A sour fog settled over the Republican Party during the primary season. Several plausible candidates decided not to run for president, and the whole conversation ended up tainted by various political circus acts.
The GOP did its best to appear unattractive. It had trouble talking the language of compassion. It seemed to regard reasonable political compromise as an act of dishonor. It offered little for struggling Americans except that government would leave them alone.
The Obama campaign took advantage. President Barack Obama could have run against Mitt Romney by calling him a flip-flopper. Instead, the president tapped into the GOP gestalt and accused him of being a soulless ideologue or the tool of ideologues. Judging by how the president was prepared for Wednesday's debate, Obama's staff apparently believed that that charge was actually true.
But, on Wednesday night, Romney finally emerged from the fog. He broke with the stereotypes of his party and, at long last, began the process of offering a more authentic version of himself.
Far from being a lackey to the rich, Romney vowed that rich people will not see tax bills go down under a Romney administration. He attacked Obama for giving a "kiss to New York banks." Instead, he focused relentlessly on job creation for the middle class, which, he noted, has seen incomes fall by $4,300 under this president while gas prices have doubled and health care costs have surged.
Far from being an individualistic, social Darwinist, Romney spoke comfortably about compassion and shared destinies: "We're a nation that believes that we're all children of the same God, and we care for those that have difficulties, those that are elderly and have problems and challenges, those that are disabled."
Far from wanting to eviscerate government and railing about government dependency, Romney talked about how to make government programs work better. "I'm not going to cut education funding," he vowed. He praised government job-training efforts and said he wanted to consolidate them. He lamented that $90 billion has been shipped to energy corporations, which could have paid for 2 million teachers.
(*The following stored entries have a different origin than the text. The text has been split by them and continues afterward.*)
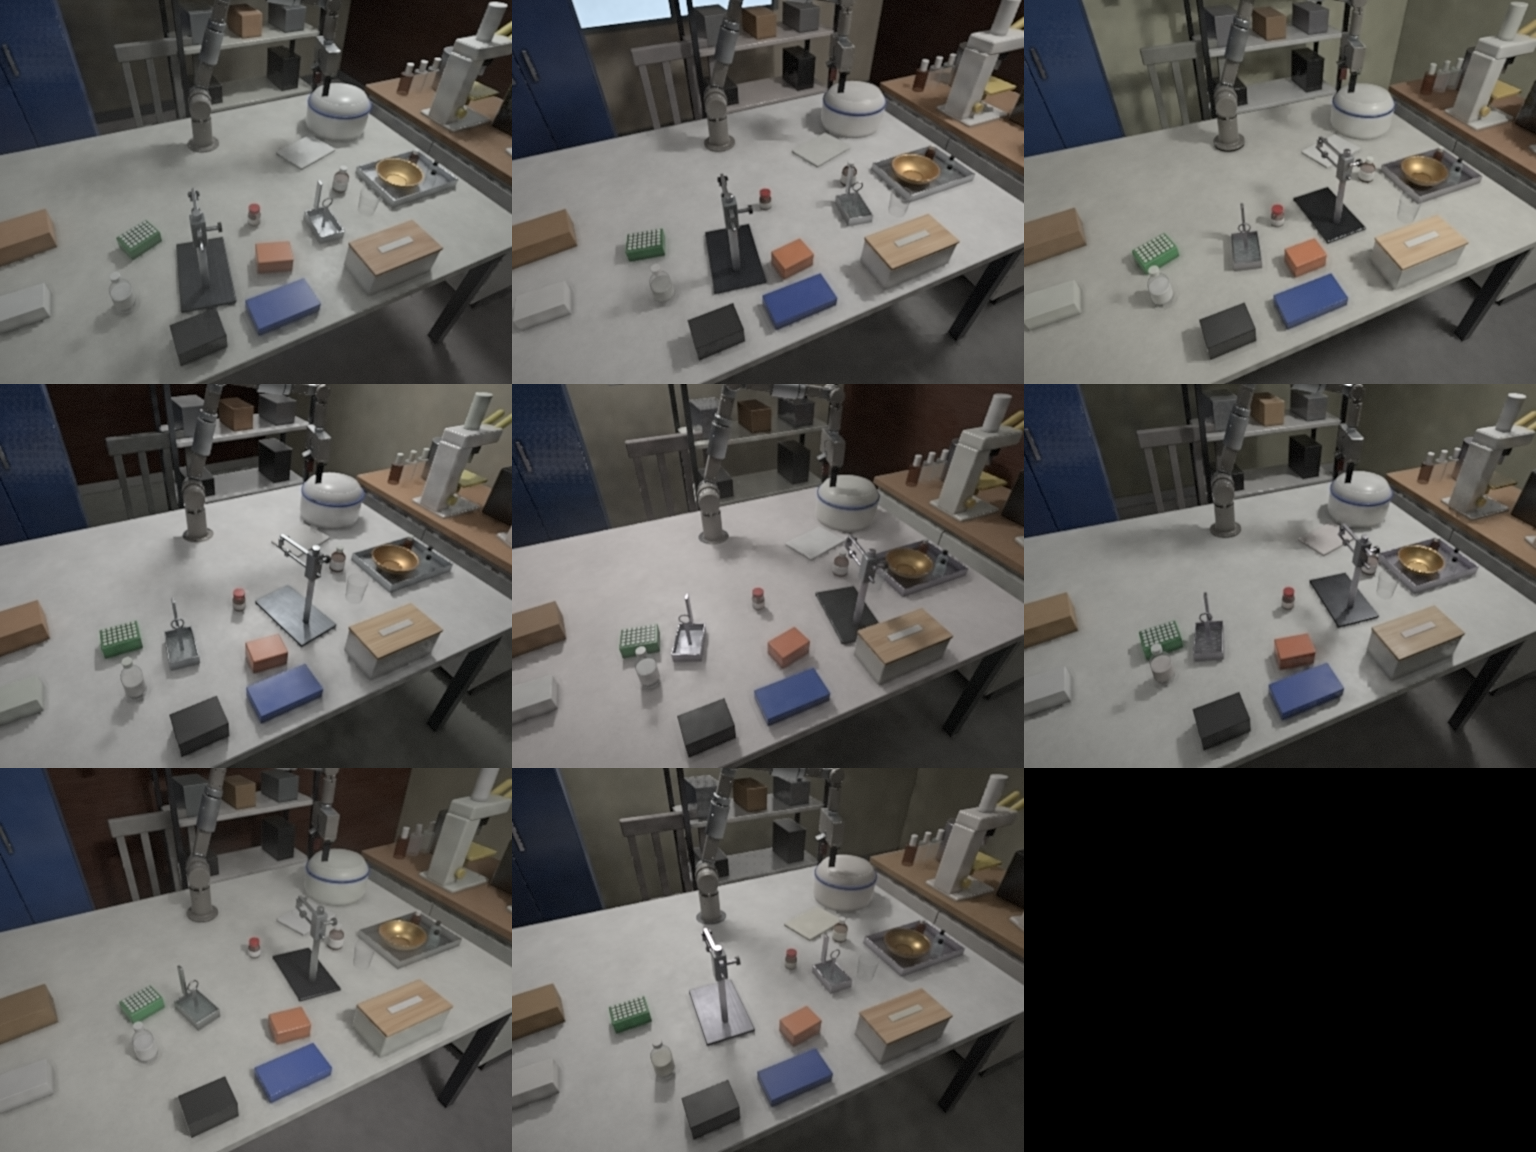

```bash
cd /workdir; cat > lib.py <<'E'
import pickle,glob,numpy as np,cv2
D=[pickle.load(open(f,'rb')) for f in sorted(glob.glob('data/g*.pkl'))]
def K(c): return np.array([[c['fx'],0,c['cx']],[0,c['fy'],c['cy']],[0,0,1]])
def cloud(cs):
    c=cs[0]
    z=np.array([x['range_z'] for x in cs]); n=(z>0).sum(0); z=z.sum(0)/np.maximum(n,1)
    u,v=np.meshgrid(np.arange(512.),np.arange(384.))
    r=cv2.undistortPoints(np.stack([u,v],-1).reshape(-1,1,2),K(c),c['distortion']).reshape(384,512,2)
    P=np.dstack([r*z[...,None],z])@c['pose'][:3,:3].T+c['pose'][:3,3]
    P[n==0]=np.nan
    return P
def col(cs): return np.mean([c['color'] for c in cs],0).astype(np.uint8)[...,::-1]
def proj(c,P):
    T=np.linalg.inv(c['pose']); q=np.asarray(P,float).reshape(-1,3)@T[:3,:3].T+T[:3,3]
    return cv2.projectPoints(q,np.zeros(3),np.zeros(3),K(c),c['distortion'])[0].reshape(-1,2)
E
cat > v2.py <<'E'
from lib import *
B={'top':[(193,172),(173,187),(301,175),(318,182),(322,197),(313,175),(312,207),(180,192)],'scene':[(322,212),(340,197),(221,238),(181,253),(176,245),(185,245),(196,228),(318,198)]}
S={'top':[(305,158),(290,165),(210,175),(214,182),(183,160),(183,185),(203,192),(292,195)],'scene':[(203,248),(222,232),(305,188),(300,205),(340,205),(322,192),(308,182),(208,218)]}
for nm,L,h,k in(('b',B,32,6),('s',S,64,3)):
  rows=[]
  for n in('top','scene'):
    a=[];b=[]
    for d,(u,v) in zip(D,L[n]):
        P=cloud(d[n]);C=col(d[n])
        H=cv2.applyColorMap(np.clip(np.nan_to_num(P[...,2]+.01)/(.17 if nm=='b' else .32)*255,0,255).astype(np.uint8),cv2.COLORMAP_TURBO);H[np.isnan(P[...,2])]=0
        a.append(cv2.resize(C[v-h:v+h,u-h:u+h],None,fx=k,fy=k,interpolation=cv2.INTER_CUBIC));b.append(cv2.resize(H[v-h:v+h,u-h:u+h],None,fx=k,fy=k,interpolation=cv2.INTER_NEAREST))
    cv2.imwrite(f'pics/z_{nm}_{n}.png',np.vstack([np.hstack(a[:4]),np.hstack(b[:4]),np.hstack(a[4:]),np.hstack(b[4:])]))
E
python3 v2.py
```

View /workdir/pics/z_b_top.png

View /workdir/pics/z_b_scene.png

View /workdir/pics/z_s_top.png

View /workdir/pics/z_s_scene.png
Far from being a pitchfork-wielding populist who wants to raze Washington, Romney said he would work with the people he finds there. "We have to work on a collaborative basis, not because we're going to compromise our principle but because there is common ground." He bragged that in his old job as governor, he met with Democrats every week. He boasted about his bipartisan health care bill. He praised the (semimythical) friendship between Ronald Reagan and Tip O'Neill.
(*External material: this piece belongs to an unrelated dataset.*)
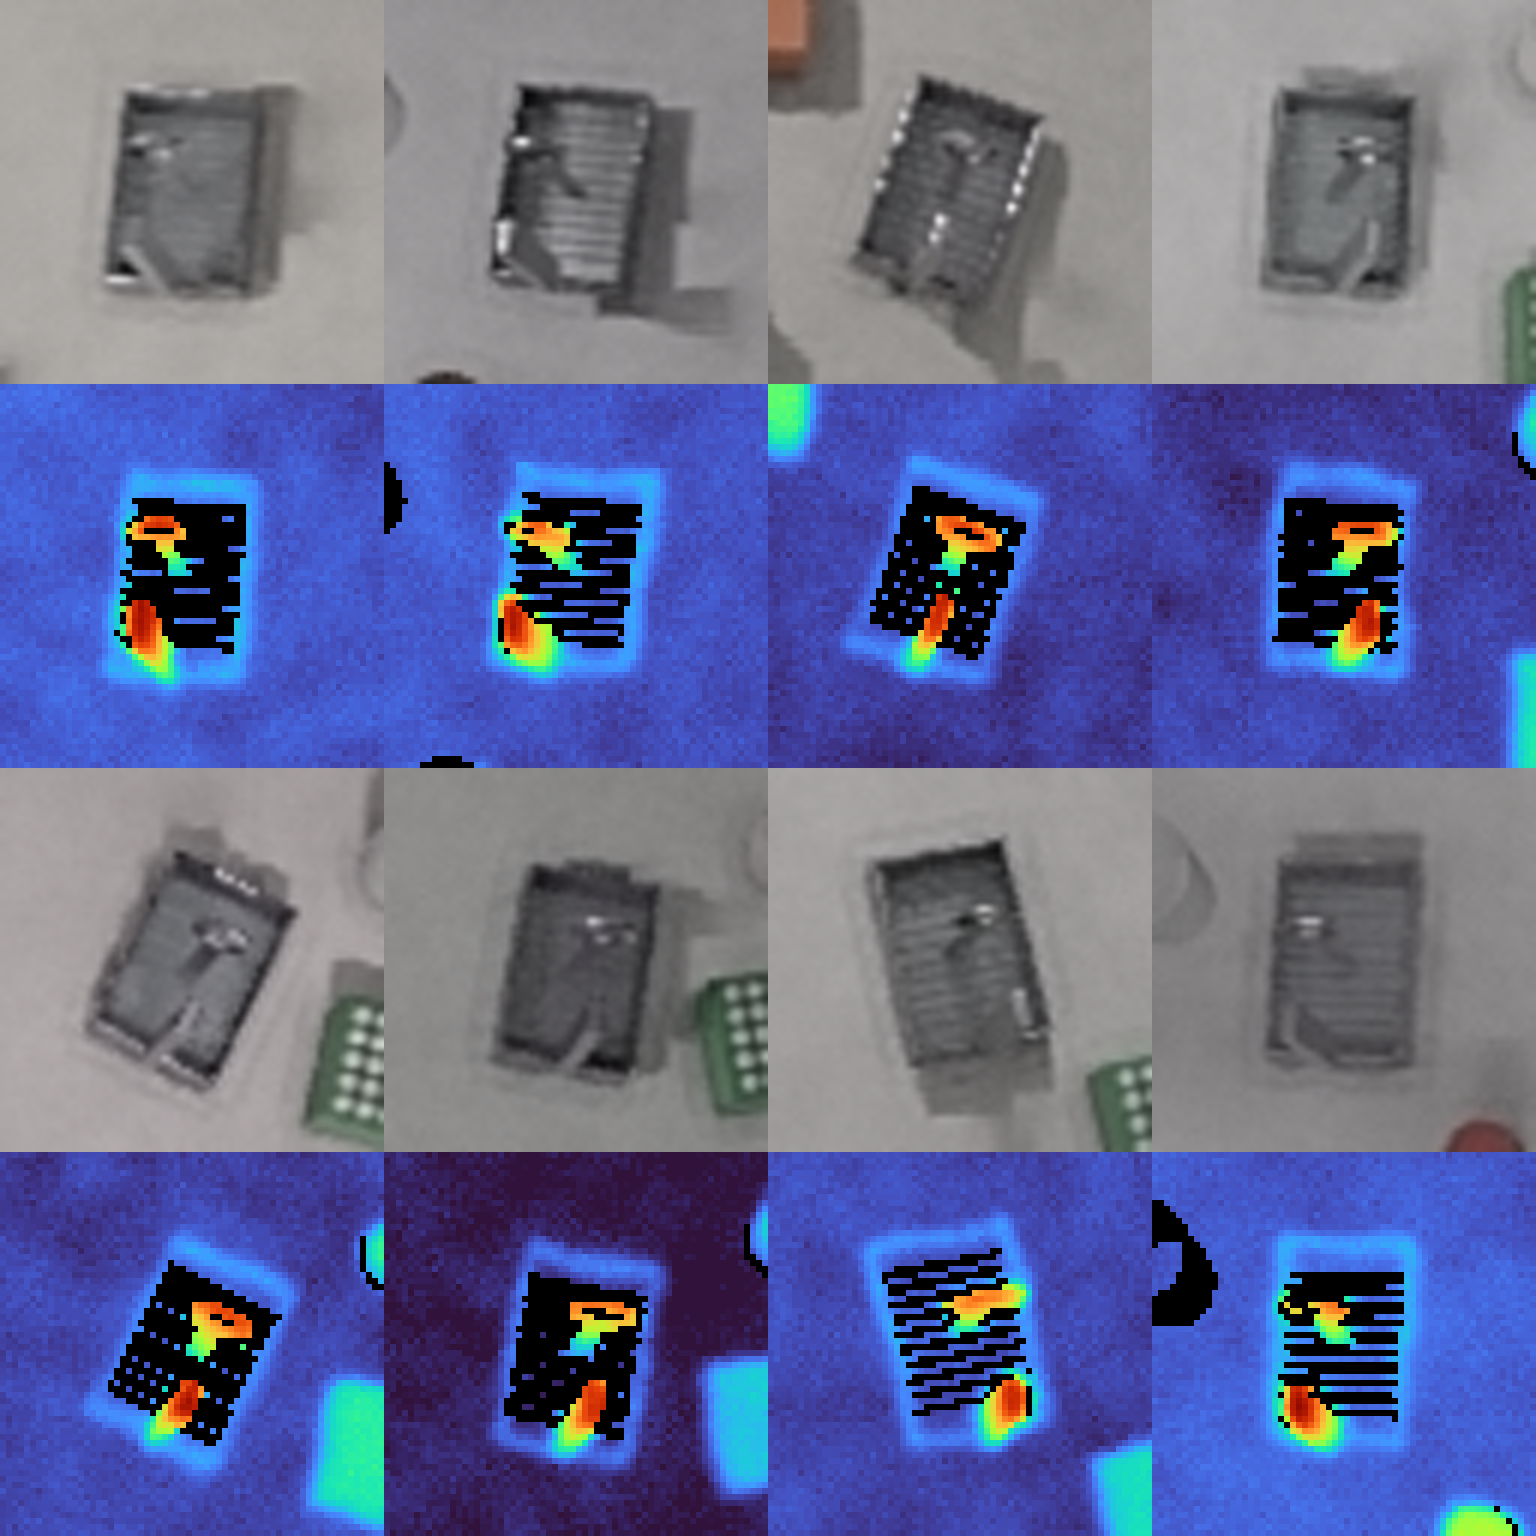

Far from being an unthinking deregulator, Romney declared, "Regulation is essential. ... I mean, you have to have regulations so that you can have an economy work." Instead of championing unfettered capitalism, he said he wanted predictable and workable rules. He criticized housing regulations that can't give a clear idea of what a qualified mortgage is. He criticized financial regulations that favor big banks over small ones.
Romney didn't describe a comprehensive governing philosophy but he gave us a hint of a strong center-right pragmatic approach. It starts with 1986-style tax reform and Wyden-Ryan Medicare reform and then offers a glimpse of experimental pragmatism on most everything else.
Yes, it's true. Romney's tax numbers don't add up. Yes, there's a lot of budgetary flimflam. No, Romney still doesn't have an easy answer to wage stagnation (neither does Obama). But Romney's debate performance signals the return of Governor Mitt. Democrats call it hypocrisy; I call it progress.
You could conceivably build a majority coalition around this framework, winning over more working-class women and some Hispanic voters. The crucial test will be whether Romney can develop, brand and sell this approach over the campaign's final month.
Most important, Romney did something no other mainstream Republican has had the guts to do. Either out of conviction or political desperation, he broke with Tea Party orthodoxy and began to redefine the Republican identity. And, having taken this step, he's broken the spell. Conservatives loved it! They loved that it was effective, and it was effective because Romney could more authentically be the man who (I think) he truly is.
Now it's the Obama campaign that has problems to solve. Politically, the president will have to go back to portraying Romney as a flip-flopper instead of an ideologue. Substantively, Obama will have to kindle new passion. So far, he's seemed driven by the negative passion of stopping Republican extremism. He'll have to develop a positive passion for something he actually wants to do.
I gave Obama better reviews than most pundits did Wednesday night, but his closing statement was as bad as any I've ever heard. If he can't come up with a two-minute argument for why he should be president again, the former Mr. Audacity might still lose to the former Mr. Right Winger.
David Brooks is a columnist for The New York Times.